THE IMPORTANCE OF SEX IN THE COUPLE

When they tell us that in a couple  of old course miss sex, we almost do not notice; it appears to us as a minor problem indeed, to be honest, we are surprised when in a long-term couple, there is still sex. If sex is lacking in a relationship, for most people it’s a bit like saying there’s no tennis, trump or yoga. It therefore appears as a secondary problem.
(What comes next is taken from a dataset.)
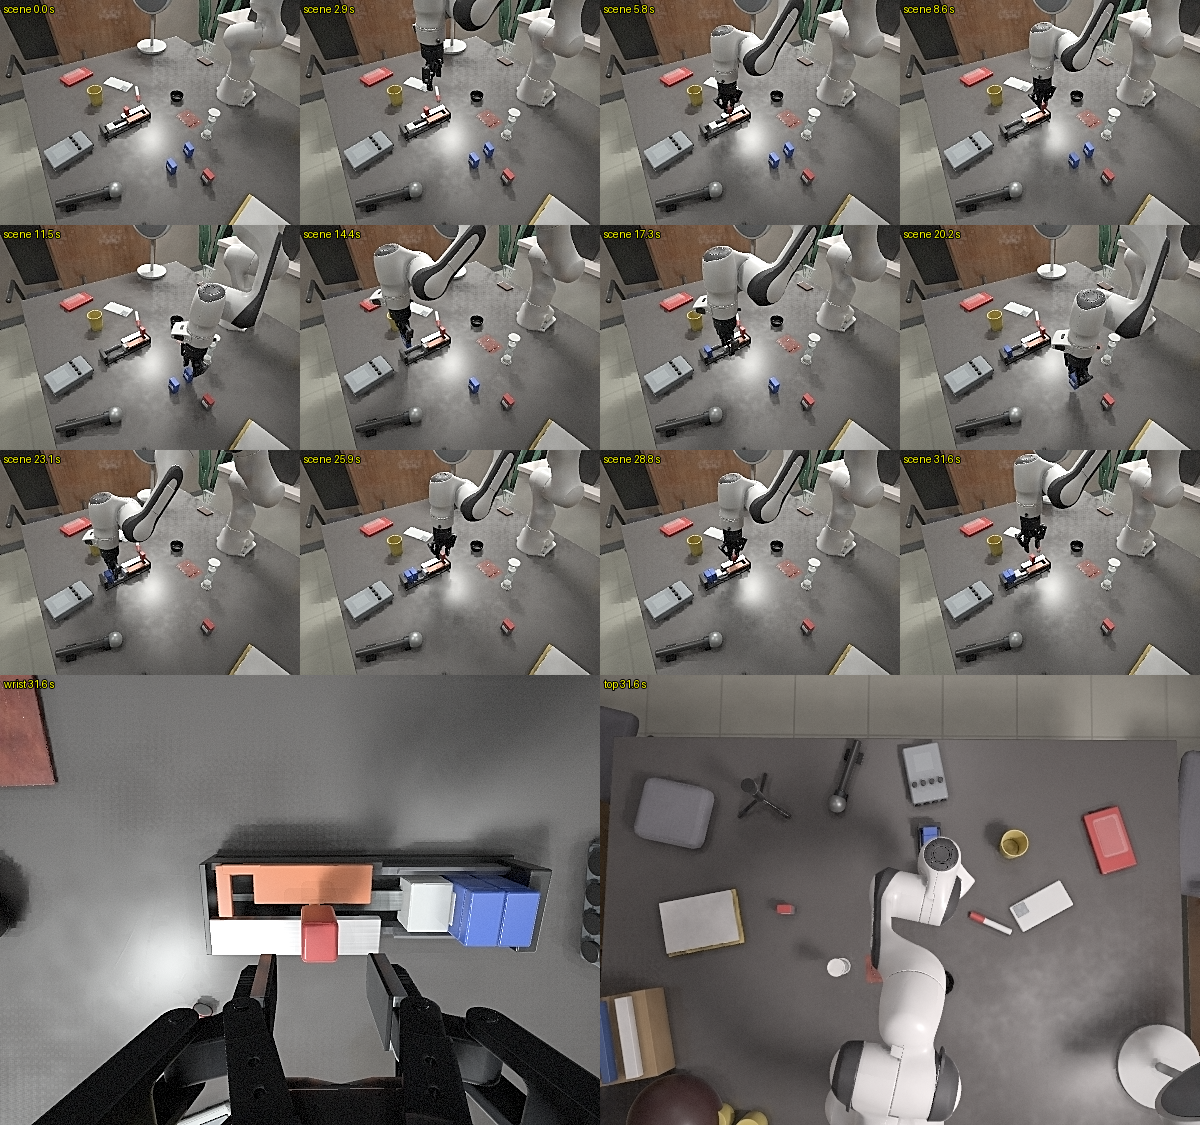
Yet, despite this widespread cliché (that is, that over the years, the sexual desire in the couple decreases or even disappears altogether) the lack of sex within the couple relationship is a serious problem that could , yes, lead to the breakdown of the relationship itself.

Let’s see what the numbers say: there is an enlightening statistic in this regard that states that, in OECD countries, 70% of those who filed for divorce cited the lack of sex as the first or second cause of separation. Making a generalization, it can be said that having sex less than 4 times a month is a serious alarm bell (this is simply a statistical average because for some couples it could be a problem even to have sex only 4 times a month ).

Sex, in a stable couple relationship, turns out to be very important in order to keep the two partners together and bring each other closer. Sex, in fact, is not only the search for physical pleasure but also the most direct and effective way to transmit to the other that sense of deep acceptance that every person seeks. Through sex the aspects of each apparently dirty and shameful, the most transgressive fantasies and the unusual and unspeakable desires are legitimized.

How many of you, during and after sexual intercourse with your partner, have experienced that sense of genuine and free acceptance both physically and psychologically? Through sex, trust is re-established between the two partners and it, sex, puts an end to that sense of loneliness that everyone experiences in the course of life and of the day.

Not having the courage to have sex with your partner or not wanting it, is tantamount to admitting that you cannot be yourself even in his presence.

If the lack of sex per se is bad, the way in which unrequited sexual desire manifests itself becomes even more excruciating. It happens, in fact, that the partner who desires sex does not ask for it in a clear and direct way: sometimeshe slides one hand towards the other , in a timid and uncertain way. If he then feels rejected, he does not protest quietly, does not eloquently and politely describe how difficult he is, and does not ask his partner what is happening.

On the other hand, what the frustrated partner puts into action are a series of behaviors ranging from closure to the most direct and frank hostility. Conflicts arise that have nothing to do with sex but are caused precisely by the absence of it. Thus, for example, there will be arguments over in-laws, over a cold dinner or about returning late at night. The sexually disappointed partner can get to behave in a very bad way coming to look like a monster and thus further reducing the chances of having sexual intercourse. This will lead to a vicious circle that can lead to different outcomes: rupture of the relationship, extramarital affairs, relationships that are gradually more and more cold and withered.

The rejected partner may withdraw into himself, unable to talk about the lack of sex because he tries shame for not feeling sexually desired. The worst fears of not being accepted are activated in it: whoever is rejected will begin to believe that there is something revolting in himself to push the other to this rejection.

So what to do?

The rejected partner should have the strength and courage to put aside the feeling of rejection and the shame of feeling not accepted and ask for the reasons why the other does not appear interested in sex.

But what are these reasons? 

We assume that everyone likes sex.

If, as we have seen, the opposite happens, the conditions to do so are probably lacking. But this is not communicated to the other. The partner who rejects sex has a problem that he does not share with the other. In fact it is a communication problem.

May want more attention and listening; may need to be appreciated for their professional achievements; may need help with housework. Or, he may feel the need to express his sexual fantasies, he may desire more affectionate effusions, ask to be kissed in a certain way, to have sex in a less obvious and more rude way. The point is that when the two partners talk about these aspects they usually do so in an accusatory way towards each other.